The purgation of purgatory is for our cleansing, our healing, our preparation for heaven – it is also penance for all the sin we have not done penance for in this life.

·         Penance is an act that is contributing to our conversion.
·         The Church allocates Fridays and Lent as special times to do Penance. We abstain from meat collectively on a Friday as a corporate penance for the sins of all members of the Church. And Lent is a special time to do penance for sin. However we can do penance at any time. Any sacrifice or suffering can be offered up as a penance.
We can also ask for a mass to be offered as reparation for sin (general or specific sins).

·         Why pray for the dead? It is common for people to pray for the dead. Why do this if prayer does nothing to help them?
·         Of course we do not know if a particular person is in purgatory for we cannot judge them. However we pray as if they are in purgatory.
·         To pray for the holy souls in purgatory is one of the Spiritual Works of Mercy.
·         The holy soul in purgatory can do nothing to avail itself of grace (for that is only possible in this life). However, the soul in purgatory CAN benefit from our prayers.

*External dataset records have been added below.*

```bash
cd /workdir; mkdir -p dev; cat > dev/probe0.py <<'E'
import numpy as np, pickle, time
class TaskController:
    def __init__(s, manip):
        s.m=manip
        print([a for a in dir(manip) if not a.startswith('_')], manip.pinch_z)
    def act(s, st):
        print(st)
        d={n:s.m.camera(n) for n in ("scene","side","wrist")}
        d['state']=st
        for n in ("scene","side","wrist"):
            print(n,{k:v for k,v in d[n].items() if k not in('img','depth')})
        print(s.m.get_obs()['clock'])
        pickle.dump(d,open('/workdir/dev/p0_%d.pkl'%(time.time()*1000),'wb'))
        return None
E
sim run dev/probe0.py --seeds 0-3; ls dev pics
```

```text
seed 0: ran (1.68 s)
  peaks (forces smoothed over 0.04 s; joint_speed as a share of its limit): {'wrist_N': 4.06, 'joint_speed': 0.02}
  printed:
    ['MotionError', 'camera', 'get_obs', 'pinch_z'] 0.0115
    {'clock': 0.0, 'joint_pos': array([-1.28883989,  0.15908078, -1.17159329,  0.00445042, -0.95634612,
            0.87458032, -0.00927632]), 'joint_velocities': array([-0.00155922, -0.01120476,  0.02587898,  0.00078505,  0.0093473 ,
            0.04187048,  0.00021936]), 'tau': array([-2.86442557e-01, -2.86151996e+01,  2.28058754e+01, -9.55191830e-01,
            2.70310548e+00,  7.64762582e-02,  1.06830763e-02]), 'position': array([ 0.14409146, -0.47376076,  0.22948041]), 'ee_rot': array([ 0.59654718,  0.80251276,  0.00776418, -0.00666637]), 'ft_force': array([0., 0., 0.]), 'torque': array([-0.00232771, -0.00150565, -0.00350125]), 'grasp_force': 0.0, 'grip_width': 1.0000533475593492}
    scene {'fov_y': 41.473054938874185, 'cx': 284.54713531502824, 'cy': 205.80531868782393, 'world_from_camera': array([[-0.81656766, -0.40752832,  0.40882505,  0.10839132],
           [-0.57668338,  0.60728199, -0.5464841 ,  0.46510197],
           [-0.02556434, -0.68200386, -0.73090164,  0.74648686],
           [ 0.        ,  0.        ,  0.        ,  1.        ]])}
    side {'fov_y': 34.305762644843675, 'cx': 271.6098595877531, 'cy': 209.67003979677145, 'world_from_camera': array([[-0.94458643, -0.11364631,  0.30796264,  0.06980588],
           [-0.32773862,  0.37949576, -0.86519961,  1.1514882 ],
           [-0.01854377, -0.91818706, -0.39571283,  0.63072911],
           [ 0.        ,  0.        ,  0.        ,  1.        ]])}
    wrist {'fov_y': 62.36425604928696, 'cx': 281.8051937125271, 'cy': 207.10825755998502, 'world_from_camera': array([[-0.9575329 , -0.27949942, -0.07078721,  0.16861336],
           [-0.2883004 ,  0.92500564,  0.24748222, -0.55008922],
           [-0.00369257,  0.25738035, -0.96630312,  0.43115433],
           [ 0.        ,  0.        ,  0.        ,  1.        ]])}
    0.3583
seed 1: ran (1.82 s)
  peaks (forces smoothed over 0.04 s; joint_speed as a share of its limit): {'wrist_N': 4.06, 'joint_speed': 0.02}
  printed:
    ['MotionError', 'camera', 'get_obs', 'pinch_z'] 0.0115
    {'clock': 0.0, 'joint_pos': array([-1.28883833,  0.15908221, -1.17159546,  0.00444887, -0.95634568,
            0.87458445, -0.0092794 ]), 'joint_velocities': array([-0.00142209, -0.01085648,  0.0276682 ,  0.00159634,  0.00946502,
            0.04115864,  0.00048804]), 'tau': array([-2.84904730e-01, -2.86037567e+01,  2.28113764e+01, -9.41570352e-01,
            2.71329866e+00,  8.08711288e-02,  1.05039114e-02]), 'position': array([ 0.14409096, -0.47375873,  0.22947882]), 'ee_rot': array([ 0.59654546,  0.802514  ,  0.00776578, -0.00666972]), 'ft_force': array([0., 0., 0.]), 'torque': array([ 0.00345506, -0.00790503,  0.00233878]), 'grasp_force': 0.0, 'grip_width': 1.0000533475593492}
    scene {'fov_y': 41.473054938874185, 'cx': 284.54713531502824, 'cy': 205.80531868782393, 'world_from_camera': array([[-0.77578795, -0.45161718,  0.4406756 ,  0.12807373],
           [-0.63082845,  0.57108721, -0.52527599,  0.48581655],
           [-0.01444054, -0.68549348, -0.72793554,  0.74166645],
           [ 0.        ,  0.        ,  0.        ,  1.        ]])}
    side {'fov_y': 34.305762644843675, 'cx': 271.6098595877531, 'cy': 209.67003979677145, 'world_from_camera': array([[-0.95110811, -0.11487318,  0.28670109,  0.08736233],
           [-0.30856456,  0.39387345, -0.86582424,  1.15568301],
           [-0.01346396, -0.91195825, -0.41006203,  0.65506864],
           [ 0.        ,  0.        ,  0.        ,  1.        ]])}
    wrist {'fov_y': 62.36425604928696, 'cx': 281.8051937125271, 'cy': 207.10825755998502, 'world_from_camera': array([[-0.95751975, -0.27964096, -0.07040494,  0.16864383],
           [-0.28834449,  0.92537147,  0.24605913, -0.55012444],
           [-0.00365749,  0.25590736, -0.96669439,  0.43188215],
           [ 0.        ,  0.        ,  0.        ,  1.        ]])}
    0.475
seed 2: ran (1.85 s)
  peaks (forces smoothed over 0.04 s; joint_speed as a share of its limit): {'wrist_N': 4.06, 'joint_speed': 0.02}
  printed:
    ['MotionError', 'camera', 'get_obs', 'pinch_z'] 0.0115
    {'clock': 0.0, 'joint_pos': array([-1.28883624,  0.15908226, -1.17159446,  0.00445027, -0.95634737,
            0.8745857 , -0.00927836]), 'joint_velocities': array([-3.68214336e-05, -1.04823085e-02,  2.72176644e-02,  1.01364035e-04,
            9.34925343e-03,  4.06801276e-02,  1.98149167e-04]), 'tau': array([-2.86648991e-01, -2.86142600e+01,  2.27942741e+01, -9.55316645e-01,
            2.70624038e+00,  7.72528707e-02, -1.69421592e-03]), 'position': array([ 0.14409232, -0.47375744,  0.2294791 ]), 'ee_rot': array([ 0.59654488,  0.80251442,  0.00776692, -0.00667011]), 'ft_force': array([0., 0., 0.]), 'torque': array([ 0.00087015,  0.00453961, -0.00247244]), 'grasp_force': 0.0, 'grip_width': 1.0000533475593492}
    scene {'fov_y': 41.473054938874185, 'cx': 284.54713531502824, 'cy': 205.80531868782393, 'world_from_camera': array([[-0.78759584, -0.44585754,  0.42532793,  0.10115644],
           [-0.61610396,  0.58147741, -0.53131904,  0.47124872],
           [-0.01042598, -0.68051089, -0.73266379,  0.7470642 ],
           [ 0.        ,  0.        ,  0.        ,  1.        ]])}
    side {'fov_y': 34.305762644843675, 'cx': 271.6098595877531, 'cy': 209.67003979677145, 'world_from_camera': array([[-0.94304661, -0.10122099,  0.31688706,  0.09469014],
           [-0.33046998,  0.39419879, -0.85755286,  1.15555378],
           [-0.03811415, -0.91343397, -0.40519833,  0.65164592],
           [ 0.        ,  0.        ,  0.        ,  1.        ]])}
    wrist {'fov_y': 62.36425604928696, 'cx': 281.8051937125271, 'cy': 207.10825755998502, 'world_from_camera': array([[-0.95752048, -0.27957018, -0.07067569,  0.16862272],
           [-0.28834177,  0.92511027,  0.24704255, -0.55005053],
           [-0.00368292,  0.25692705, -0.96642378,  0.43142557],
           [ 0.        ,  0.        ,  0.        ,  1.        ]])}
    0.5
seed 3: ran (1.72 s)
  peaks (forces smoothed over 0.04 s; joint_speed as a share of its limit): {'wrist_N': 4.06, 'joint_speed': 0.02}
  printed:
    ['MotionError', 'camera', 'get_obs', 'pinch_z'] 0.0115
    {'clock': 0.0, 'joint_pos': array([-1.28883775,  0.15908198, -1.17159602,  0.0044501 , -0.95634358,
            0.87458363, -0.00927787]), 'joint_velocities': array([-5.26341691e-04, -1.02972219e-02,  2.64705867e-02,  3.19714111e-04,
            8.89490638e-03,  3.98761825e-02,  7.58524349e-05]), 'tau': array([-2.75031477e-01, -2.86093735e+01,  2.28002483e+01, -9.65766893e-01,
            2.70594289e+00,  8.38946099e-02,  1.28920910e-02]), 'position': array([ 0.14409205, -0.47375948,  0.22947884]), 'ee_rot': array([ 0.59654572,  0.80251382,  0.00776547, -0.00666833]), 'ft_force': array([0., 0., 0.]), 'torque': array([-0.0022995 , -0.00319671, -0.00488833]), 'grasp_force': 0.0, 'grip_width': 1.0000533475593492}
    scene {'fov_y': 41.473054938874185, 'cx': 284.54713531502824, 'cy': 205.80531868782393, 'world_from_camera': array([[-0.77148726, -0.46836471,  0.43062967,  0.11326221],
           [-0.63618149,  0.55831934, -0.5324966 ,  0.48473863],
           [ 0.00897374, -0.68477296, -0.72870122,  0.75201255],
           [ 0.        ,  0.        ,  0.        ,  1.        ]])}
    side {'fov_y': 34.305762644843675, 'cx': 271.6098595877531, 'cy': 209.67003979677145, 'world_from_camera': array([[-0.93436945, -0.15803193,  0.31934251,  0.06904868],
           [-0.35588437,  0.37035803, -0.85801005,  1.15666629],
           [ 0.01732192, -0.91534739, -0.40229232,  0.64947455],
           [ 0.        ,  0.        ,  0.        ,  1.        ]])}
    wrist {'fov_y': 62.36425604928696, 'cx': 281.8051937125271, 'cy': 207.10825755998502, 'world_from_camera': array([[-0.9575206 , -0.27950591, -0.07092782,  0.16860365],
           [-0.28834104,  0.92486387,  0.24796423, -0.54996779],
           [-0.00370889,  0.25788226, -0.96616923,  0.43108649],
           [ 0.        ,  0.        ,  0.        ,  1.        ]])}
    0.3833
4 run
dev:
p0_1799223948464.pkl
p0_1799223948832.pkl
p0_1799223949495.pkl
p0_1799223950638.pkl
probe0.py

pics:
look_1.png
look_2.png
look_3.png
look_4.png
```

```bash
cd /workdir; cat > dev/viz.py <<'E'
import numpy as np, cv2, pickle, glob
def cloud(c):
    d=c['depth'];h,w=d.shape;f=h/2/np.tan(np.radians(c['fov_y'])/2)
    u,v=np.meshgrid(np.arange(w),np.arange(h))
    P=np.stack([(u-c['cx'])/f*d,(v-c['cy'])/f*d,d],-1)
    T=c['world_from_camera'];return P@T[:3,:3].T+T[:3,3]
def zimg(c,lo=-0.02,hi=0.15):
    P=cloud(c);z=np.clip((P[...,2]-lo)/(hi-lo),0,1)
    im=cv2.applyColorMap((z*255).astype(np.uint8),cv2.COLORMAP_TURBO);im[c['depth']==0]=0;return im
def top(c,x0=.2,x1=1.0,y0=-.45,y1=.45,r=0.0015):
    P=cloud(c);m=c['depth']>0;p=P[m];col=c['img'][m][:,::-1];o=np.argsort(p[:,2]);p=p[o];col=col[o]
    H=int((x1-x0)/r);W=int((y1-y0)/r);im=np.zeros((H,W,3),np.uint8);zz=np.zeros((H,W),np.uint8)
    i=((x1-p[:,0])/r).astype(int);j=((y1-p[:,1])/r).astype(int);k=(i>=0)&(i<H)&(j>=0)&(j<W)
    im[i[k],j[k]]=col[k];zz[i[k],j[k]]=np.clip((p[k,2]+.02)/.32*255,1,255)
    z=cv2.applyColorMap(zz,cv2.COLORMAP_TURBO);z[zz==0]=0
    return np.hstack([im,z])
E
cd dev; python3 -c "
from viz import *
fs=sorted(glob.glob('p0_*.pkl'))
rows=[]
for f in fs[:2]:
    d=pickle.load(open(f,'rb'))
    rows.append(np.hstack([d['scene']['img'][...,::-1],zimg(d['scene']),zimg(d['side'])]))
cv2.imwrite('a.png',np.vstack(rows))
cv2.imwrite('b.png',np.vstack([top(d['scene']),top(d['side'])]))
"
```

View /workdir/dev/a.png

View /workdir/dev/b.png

·         The highest and most effective prayer for the holy souls in purgatory is the Holy Sacrifice of the Mass. By having a Mass offered for the intention of a soul or souls in purgatory, we offer in this world the best help to the holy souls.

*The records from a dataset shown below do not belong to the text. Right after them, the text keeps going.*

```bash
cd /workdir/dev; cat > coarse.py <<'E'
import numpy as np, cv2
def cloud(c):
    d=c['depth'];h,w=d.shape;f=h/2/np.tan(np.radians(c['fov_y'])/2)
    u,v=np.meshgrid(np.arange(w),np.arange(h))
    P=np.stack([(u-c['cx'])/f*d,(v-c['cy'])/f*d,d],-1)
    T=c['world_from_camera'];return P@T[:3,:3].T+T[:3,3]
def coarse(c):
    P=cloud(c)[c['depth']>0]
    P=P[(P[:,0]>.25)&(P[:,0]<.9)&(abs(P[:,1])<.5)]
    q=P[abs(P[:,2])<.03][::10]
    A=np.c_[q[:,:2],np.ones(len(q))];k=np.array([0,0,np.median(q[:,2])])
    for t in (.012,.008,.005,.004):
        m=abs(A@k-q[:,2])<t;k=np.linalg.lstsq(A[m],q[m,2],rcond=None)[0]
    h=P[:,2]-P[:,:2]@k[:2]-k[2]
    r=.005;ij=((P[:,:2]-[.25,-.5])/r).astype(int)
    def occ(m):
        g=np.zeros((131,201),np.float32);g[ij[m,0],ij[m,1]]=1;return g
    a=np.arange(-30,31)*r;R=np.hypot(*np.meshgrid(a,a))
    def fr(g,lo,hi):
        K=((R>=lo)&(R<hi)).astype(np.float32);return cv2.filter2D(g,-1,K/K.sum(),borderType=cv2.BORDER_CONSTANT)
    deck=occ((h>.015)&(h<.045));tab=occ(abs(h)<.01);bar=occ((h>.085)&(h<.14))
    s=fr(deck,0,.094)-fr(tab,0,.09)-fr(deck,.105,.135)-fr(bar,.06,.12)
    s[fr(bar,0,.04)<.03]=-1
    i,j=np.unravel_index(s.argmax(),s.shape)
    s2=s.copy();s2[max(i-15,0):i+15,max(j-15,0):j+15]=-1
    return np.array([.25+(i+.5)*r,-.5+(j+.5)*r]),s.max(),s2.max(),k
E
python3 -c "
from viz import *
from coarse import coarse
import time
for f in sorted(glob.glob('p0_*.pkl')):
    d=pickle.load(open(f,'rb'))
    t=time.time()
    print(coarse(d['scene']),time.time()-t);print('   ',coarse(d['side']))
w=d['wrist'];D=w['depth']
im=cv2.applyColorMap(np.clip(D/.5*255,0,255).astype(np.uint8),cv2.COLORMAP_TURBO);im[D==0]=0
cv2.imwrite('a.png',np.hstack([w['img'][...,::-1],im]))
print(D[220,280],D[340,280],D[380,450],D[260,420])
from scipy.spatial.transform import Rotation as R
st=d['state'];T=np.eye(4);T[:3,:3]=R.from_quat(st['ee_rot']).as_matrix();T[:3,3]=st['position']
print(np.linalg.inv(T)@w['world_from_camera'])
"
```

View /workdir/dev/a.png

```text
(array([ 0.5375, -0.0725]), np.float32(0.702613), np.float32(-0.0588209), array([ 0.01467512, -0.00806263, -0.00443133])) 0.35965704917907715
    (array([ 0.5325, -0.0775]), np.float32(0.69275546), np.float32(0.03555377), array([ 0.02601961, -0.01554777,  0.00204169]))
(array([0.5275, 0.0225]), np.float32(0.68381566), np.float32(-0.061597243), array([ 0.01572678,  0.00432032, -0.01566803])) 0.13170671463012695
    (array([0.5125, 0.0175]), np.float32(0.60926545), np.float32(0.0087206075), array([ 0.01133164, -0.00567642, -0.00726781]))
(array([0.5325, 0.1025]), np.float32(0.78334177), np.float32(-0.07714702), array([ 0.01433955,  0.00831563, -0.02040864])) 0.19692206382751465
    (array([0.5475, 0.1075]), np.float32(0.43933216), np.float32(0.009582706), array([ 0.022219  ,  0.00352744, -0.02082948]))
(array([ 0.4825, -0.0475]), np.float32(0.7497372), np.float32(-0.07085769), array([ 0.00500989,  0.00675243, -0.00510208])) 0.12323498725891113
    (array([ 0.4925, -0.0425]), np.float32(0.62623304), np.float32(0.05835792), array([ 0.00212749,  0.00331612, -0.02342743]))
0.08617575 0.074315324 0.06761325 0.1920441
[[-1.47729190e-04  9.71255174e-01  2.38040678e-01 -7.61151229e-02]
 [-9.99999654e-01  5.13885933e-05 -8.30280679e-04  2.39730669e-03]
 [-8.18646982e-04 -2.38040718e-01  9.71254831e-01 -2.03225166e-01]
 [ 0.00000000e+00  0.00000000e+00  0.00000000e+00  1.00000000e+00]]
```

·         The next most effective prayer is the Holy Rosary. Piously praying a Holy Rosary for the intention of holy souls in purgatory is the most effective thing we can do without the aid of a priest offering a mass.

·         Remembering to pray for the holy souls in purgatory on a regular basis. E.g. “May the souls of the faithful in the mercy of God rest in peace. Amen.”

·         Almsgiving :- by making gifts to charitable causes ; this pious act offered for the holy souls is also an effective act of intercessory reparation (St John Chrysostom recommended this).

·         Piously offering acts of sacrifice or charity for the benefit of the souls in purgatory can be another helpful and effective thing to do.

REMEMBER! Those souls in purgatory who are hastened to heaven by our prayer will undoubtedly pray for us from heaven. This can be another motivation to pray for the dead.